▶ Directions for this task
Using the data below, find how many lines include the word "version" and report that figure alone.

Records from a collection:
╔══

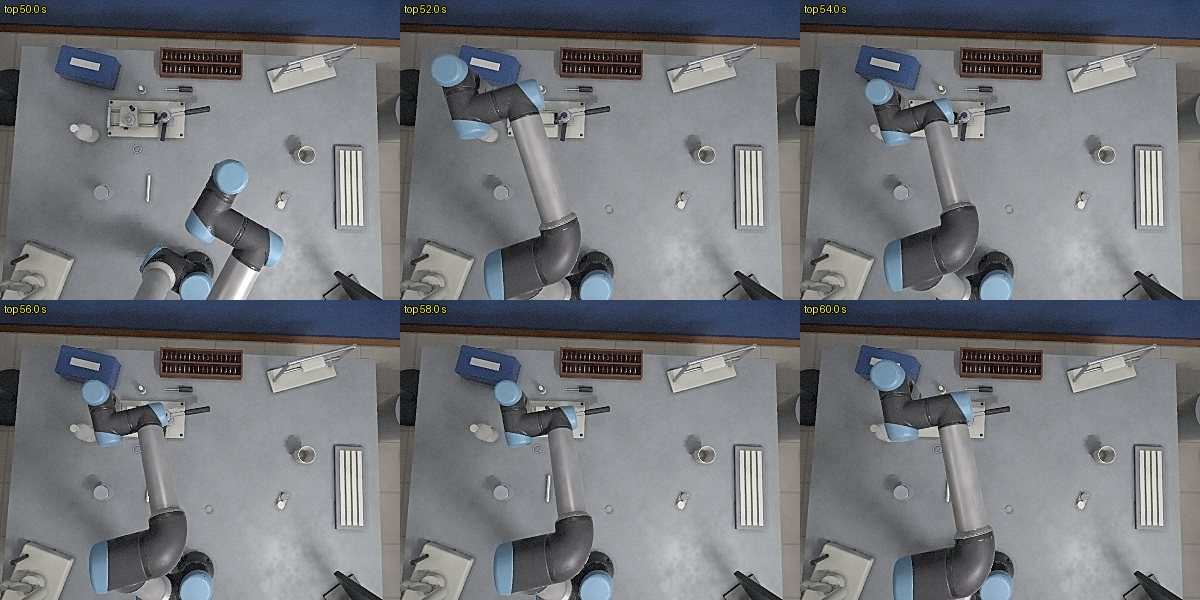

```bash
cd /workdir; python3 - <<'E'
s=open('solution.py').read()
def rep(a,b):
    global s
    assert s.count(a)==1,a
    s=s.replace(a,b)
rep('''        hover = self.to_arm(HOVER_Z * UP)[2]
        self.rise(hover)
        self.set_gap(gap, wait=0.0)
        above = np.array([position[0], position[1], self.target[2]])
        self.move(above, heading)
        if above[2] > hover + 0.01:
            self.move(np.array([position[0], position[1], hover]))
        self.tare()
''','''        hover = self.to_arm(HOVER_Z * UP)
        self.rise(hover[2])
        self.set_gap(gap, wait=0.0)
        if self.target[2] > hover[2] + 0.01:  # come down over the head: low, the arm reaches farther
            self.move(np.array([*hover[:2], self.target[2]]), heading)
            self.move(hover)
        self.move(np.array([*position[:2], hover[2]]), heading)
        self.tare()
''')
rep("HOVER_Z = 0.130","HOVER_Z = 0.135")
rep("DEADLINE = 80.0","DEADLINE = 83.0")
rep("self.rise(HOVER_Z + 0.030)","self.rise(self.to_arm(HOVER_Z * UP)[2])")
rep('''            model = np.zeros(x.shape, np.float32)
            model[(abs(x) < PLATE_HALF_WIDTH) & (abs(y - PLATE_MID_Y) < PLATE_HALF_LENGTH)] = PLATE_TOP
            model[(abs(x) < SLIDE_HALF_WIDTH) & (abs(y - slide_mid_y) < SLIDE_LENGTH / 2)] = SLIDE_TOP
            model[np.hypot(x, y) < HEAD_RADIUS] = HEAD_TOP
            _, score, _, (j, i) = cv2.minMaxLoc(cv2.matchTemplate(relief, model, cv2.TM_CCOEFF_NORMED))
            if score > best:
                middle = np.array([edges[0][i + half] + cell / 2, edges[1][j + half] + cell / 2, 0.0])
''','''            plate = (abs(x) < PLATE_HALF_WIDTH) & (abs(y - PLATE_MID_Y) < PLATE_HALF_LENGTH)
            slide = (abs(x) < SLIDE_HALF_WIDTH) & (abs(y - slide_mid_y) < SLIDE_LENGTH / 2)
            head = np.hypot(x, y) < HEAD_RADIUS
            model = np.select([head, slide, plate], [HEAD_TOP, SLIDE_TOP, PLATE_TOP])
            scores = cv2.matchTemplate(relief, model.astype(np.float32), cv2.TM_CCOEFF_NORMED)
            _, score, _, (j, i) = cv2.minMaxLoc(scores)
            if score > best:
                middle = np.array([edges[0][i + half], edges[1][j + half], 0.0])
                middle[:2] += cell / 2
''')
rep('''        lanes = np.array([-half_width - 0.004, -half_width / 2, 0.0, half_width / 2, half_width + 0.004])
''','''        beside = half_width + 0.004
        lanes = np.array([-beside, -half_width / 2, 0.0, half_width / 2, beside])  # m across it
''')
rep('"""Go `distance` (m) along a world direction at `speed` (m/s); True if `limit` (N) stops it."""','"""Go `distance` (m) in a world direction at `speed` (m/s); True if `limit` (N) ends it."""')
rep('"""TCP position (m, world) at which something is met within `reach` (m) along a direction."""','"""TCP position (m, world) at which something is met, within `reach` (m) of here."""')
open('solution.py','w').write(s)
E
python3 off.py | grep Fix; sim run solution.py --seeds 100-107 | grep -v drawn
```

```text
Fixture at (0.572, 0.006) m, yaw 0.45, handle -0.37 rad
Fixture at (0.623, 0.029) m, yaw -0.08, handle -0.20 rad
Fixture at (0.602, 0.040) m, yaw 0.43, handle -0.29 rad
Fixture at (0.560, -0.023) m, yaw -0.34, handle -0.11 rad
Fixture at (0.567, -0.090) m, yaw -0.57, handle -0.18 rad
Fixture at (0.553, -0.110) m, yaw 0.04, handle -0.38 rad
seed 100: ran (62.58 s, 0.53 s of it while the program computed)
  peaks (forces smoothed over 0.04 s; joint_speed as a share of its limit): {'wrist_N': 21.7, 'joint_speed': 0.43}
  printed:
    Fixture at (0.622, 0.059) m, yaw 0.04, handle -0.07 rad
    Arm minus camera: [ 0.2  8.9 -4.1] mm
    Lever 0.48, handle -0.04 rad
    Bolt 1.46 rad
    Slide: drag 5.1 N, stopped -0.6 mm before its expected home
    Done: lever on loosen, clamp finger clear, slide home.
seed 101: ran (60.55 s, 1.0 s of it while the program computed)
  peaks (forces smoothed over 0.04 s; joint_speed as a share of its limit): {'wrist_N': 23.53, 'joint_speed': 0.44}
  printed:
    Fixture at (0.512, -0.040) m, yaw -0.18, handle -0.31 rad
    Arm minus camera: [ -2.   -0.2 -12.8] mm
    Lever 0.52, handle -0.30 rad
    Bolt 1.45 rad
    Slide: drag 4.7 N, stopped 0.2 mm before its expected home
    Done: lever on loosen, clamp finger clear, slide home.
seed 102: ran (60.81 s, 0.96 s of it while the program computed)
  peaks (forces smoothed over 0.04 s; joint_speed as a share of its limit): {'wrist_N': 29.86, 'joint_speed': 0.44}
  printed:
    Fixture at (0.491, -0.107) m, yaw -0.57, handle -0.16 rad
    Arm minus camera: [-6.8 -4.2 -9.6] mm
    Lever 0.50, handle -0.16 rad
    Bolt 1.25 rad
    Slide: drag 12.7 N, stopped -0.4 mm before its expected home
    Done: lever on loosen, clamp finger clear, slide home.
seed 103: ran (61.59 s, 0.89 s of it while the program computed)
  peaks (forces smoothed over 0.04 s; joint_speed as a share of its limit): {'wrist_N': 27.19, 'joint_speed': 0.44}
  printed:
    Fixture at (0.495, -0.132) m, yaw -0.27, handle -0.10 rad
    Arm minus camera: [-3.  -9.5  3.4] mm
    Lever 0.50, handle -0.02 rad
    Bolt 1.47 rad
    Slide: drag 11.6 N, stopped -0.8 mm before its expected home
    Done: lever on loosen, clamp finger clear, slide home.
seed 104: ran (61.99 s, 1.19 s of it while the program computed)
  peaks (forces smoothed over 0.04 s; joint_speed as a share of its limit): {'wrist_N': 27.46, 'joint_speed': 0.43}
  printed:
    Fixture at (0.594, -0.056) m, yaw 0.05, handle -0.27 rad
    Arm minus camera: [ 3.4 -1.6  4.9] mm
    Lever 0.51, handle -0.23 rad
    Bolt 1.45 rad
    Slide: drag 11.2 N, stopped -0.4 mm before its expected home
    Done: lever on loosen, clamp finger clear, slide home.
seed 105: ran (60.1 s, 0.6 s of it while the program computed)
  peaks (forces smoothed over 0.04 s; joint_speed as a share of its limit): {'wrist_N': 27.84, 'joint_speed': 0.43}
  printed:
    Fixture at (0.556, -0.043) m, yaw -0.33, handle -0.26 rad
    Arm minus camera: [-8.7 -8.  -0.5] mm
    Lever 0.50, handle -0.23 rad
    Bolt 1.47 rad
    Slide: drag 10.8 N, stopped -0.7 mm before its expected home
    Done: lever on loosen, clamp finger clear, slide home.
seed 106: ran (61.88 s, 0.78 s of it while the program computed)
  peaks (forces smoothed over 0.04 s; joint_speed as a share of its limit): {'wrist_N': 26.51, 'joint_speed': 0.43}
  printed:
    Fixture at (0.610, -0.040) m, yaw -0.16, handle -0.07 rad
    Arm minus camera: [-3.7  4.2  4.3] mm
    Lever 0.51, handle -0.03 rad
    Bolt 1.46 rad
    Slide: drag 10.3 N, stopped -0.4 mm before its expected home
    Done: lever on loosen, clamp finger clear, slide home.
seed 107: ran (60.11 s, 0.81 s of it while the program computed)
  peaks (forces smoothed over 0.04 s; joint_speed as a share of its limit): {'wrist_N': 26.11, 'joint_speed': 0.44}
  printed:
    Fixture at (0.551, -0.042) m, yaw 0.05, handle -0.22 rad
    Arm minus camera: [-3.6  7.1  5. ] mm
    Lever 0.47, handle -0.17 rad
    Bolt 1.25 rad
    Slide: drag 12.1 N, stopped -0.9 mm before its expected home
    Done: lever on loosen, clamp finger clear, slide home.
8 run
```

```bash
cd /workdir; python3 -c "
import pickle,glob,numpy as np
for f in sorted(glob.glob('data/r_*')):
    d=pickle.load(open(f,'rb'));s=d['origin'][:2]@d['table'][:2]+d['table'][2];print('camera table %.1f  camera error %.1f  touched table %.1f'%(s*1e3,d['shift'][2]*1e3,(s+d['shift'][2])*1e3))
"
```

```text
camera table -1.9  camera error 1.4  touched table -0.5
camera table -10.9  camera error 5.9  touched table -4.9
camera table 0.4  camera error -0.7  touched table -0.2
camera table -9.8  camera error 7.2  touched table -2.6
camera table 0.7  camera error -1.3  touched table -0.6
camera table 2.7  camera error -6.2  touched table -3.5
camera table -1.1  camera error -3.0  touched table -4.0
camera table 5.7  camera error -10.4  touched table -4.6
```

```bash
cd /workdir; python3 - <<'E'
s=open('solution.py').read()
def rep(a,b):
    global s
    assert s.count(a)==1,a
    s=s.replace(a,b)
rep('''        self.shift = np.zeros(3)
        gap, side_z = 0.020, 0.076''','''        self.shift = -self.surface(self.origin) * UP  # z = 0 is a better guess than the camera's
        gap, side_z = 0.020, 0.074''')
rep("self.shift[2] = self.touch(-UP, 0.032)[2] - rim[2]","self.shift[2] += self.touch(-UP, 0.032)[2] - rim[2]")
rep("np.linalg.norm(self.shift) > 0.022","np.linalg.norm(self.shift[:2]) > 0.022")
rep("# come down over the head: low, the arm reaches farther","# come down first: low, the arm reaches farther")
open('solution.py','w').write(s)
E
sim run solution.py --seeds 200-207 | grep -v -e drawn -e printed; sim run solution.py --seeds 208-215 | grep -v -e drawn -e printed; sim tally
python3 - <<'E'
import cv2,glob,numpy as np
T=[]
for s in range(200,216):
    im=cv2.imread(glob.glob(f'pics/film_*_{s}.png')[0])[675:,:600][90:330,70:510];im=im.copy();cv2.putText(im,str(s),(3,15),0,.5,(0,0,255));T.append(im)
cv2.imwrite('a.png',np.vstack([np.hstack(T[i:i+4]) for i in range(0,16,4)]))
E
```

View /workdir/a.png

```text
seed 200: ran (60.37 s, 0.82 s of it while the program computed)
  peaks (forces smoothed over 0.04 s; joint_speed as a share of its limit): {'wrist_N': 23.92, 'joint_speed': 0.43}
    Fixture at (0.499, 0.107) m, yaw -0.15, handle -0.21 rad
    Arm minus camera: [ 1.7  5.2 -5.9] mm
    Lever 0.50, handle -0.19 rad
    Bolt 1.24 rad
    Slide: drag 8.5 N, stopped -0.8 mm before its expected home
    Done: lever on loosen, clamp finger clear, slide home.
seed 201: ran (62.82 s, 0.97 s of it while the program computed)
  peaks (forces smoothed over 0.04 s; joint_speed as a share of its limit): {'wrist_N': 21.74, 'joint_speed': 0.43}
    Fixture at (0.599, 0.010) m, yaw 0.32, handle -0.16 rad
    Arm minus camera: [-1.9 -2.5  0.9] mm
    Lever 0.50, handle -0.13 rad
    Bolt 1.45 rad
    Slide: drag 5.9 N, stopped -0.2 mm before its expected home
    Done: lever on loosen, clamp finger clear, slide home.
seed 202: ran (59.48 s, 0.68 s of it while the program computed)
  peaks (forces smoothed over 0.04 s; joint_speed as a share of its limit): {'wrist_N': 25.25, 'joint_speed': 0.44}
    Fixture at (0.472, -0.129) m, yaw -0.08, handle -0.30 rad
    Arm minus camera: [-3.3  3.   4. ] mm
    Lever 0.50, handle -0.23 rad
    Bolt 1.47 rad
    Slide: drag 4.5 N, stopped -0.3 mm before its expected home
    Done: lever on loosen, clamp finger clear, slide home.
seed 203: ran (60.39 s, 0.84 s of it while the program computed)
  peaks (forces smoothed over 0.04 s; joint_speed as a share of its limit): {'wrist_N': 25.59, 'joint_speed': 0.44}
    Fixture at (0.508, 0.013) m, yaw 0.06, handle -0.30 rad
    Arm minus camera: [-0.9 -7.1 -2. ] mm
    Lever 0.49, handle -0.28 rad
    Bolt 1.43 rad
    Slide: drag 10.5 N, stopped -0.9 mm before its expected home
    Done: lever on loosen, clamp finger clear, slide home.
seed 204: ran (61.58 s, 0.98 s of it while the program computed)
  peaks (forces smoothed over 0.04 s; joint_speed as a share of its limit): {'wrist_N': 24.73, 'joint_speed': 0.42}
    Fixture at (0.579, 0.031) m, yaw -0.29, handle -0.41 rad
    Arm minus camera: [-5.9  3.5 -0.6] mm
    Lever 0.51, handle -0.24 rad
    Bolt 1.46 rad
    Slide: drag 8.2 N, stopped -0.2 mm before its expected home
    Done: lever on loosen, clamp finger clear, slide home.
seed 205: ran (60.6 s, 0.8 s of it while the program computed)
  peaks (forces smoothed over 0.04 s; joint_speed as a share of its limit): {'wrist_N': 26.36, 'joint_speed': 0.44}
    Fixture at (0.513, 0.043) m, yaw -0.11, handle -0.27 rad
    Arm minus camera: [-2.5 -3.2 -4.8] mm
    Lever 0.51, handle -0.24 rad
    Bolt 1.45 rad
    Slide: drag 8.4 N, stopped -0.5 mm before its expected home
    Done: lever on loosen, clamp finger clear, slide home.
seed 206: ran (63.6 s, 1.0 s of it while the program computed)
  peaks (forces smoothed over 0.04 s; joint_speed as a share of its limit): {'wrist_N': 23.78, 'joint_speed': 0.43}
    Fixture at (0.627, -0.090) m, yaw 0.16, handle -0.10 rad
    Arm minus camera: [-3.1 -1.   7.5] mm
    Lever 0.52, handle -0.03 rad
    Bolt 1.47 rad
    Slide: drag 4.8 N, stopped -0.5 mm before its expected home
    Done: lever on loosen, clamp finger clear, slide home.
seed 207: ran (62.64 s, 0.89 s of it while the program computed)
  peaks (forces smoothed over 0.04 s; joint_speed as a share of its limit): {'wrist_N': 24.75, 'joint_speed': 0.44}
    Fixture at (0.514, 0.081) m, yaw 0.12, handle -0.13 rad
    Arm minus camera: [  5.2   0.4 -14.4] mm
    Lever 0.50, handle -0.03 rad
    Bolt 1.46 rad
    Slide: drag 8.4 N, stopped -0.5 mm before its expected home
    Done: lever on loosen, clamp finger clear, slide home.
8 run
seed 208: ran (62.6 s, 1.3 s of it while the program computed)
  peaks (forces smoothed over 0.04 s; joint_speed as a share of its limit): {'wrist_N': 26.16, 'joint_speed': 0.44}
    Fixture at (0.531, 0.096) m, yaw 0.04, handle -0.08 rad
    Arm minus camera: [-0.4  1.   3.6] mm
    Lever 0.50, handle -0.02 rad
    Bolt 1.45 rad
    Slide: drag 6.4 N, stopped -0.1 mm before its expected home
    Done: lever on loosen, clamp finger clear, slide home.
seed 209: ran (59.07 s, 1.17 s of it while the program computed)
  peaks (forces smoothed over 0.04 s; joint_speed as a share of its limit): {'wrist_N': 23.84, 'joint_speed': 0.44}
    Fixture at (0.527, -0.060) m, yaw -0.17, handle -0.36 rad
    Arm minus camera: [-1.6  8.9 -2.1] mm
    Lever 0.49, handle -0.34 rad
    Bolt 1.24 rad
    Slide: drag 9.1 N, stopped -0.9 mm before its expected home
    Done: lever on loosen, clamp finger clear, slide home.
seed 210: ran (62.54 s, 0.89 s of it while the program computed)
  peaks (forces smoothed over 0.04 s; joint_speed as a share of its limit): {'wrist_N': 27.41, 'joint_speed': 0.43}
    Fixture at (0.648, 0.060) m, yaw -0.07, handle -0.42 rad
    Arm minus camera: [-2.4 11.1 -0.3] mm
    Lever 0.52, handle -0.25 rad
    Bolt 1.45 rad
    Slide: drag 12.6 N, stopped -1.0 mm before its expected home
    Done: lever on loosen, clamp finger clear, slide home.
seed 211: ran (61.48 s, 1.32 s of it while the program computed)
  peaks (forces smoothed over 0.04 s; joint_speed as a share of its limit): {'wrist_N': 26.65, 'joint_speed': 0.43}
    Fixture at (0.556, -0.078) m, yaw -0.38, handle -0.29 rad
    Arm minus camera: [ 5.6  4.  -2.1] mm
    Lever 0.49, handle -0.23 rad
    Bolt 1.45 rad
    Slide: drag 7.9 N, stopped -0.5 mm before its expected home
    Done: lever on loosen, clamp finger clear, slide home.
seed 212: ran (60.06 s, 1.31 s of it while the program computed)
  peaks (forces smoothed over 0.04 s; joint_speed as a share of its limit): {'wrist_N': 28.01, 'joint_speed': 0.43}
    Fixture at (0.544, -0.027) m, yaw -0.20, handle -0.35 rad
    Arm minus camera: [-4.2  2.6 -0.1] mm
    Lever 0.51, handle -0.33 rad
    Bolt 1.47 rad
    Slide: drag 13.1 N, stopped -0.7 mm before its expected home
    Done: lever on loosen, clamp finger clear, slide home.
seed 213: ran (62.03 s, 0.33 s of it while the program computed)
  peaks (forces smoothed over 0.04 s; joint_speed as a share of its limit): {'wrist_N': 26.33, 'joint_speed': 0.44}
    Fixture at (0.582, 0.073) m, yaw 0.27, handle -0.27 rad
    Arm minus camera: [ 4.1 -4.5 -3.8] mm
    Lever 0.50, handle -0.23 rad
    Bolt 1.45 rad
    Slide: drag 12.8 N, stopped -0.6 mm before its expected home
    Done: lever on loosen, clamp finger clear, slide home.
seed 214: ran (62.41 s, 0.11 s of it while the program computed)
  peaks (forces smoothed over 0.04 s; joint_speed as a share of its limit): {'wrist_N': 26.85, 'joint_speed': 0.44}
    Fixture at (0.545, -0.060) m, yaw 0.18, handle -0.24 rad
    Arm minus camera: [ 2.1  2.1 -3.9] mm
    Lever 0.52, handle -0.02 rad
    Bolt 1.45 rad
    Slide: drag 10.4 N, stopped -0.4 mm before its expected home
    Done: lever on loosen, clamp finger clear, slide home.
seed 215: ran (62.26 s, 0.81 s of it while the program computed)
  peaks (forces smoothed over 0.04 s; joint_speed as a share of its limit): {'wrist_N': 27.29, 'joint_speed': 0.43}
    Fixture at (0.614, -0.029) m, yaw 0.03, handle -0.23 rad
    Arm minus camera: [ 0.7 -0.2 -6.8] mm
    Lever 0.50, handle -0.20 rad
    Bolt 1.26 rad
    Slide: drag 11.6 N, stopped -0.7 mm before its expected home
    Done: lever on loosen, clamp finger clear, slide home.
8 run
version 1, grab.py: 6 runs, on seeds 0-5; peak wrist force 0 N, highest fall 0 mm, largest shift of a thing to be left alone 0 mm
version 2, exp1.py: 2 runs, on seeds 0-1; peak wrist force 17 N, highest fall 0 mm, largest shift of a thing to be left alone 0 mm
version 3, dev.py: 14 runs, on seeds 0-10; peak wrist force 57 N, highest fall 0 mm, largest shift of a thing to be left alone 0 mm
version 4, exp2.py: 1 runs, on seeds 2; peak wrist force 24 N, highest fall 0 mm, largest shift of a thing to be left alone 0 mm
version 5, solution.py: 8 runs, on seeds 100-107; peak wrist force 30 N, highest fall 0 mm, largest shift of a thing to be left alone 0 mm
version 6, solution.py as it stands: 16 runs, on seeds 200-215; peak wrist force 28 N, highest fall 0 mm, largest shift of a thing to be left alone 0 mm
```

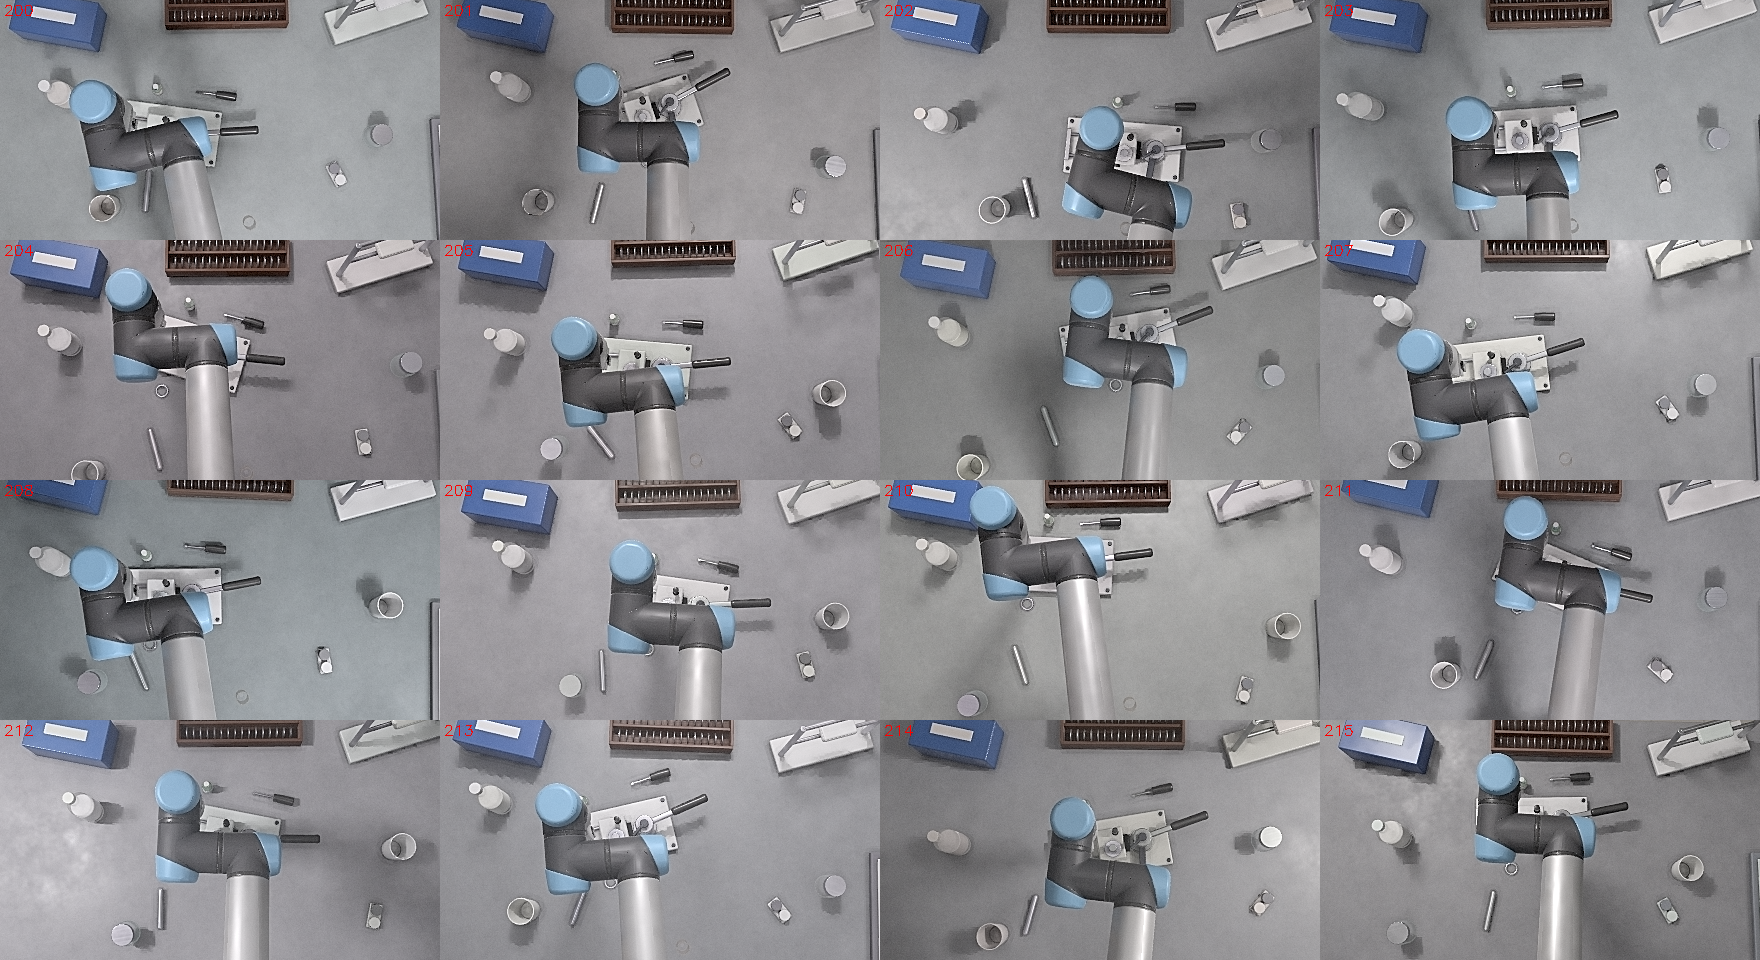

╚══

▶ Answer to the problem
6